Jessica Cejnar / Tuesday, Dec. 22, 2020 @ 3:28 p.m.

'We've Got Ample Space'; Sutter Coast Hospital CEO Talks COVID-19 With Crescent City Council


Courtesy CDC.gov

Twenty-nine Sutter Coast Hospital staff received the COVID-19 vaccine dose on Monday, 30 more were expected to receive their shot today and another 60 will receive their injection next week, CEO Mitch Hanna told Crescent City Councilors.

Meanwhile, though intensive care units at other hospitals are taxed, Sutter Coast Hospital has “ample capacity,” Hanna said. Two patients are in the hospital with COVID-19, he said, and emergency room visits are down. Hanna said he thinks people may be afraid to come to the hospital, though they shouldn’t be.

“We take great precautions to make sure patients aren’t being unnecessarily exposed to the virus,” he told Councilors. “That is what has been seen throughout the country as well as at Sutter Coast. Overall, we are running at an average daily census of about 45-50 percent capacity on our average day. So, we’ve got ample space.”

Hanna addressed the Crescent City Council the day the first doses of the Pfizer vaccine rolled into the hospital. He also expects the first doses of the Moderna vaccine to arrive at the hospital later this week.

Sutter Coast Hospital needs 467 doses of the vaccine, Hanna said. Each patient will receive two doses. Hanna said he expects the hospital to be vaccinating its staff over the next month or two.

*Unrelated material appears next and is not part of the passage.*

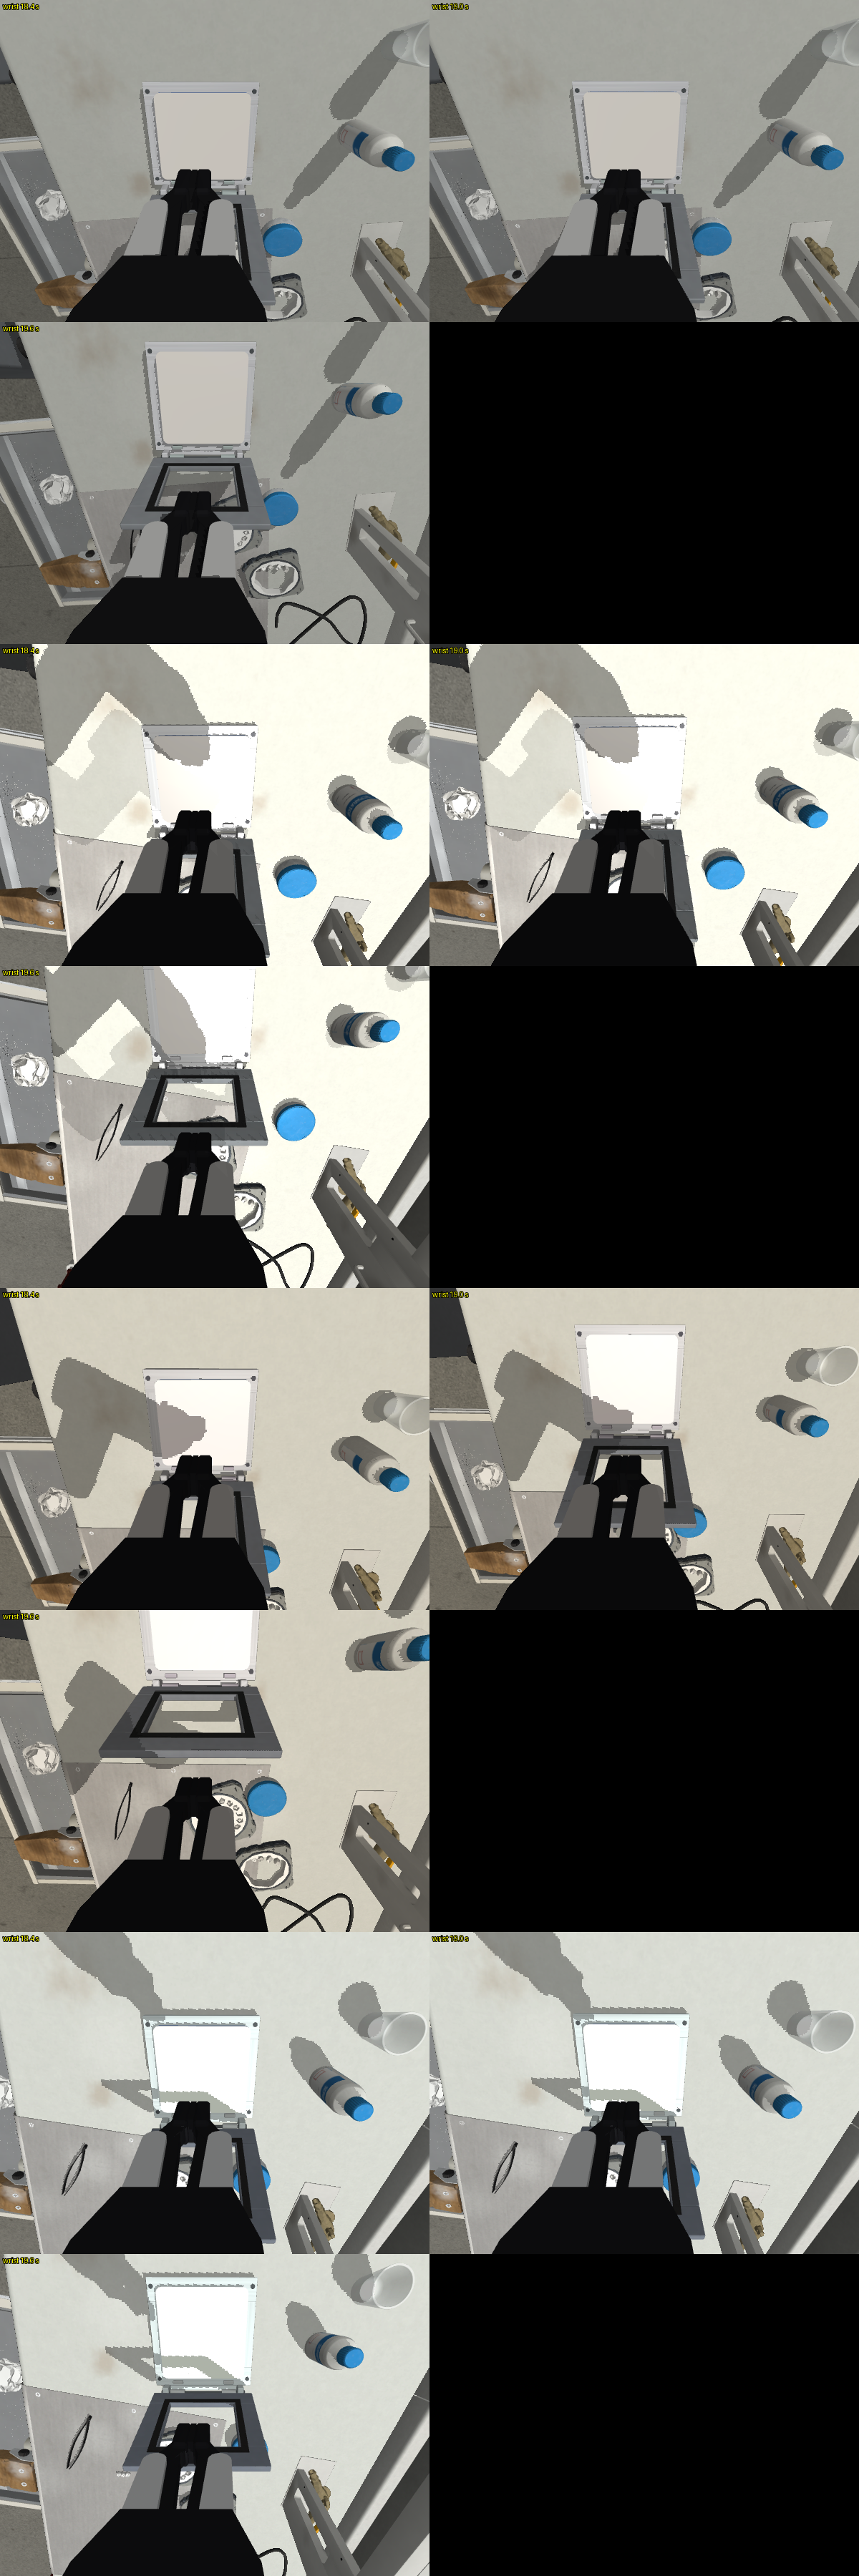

Nineteen new COVID-19 patients were identified in Del Norte County as of Monday, according to the county’s COVID-19 Information Hub. Del Norte County had a total of 15 active cases as of Monday. Two people have died of COVID-19 since the start of the pandemic.

According to Hanna, the two people who died of the novel coronavirus may have had underlying medical conditions.

“It’s a question in terms of whether COVID contributed to their death or caused their death,” he told Councilors.

Sutter Coast Hospital has returned to the strict no-visitor policy it had at the start of the pandemic. The only exceptions are for obstetrical patients and those who have reached the end of their lives, Hanna said.

“We continue to symptom and temp check all employees upon arrival at the hospital every day,” he said. “We’ll continue that even after the vaccine is administered. We don’t anticipate that changing any time soon.”

Sutter Coast Hospital has 49 licensed beds and can expand to 75 if there is a surge, Hanna told Councilors. This includes 10 acute rehabilitation beds, 14 in the post anesthesia care unit, 7 in the emergency department and 15 that’s part of a tent Del Norte County purchased in case of a surge in patients, Hanna said.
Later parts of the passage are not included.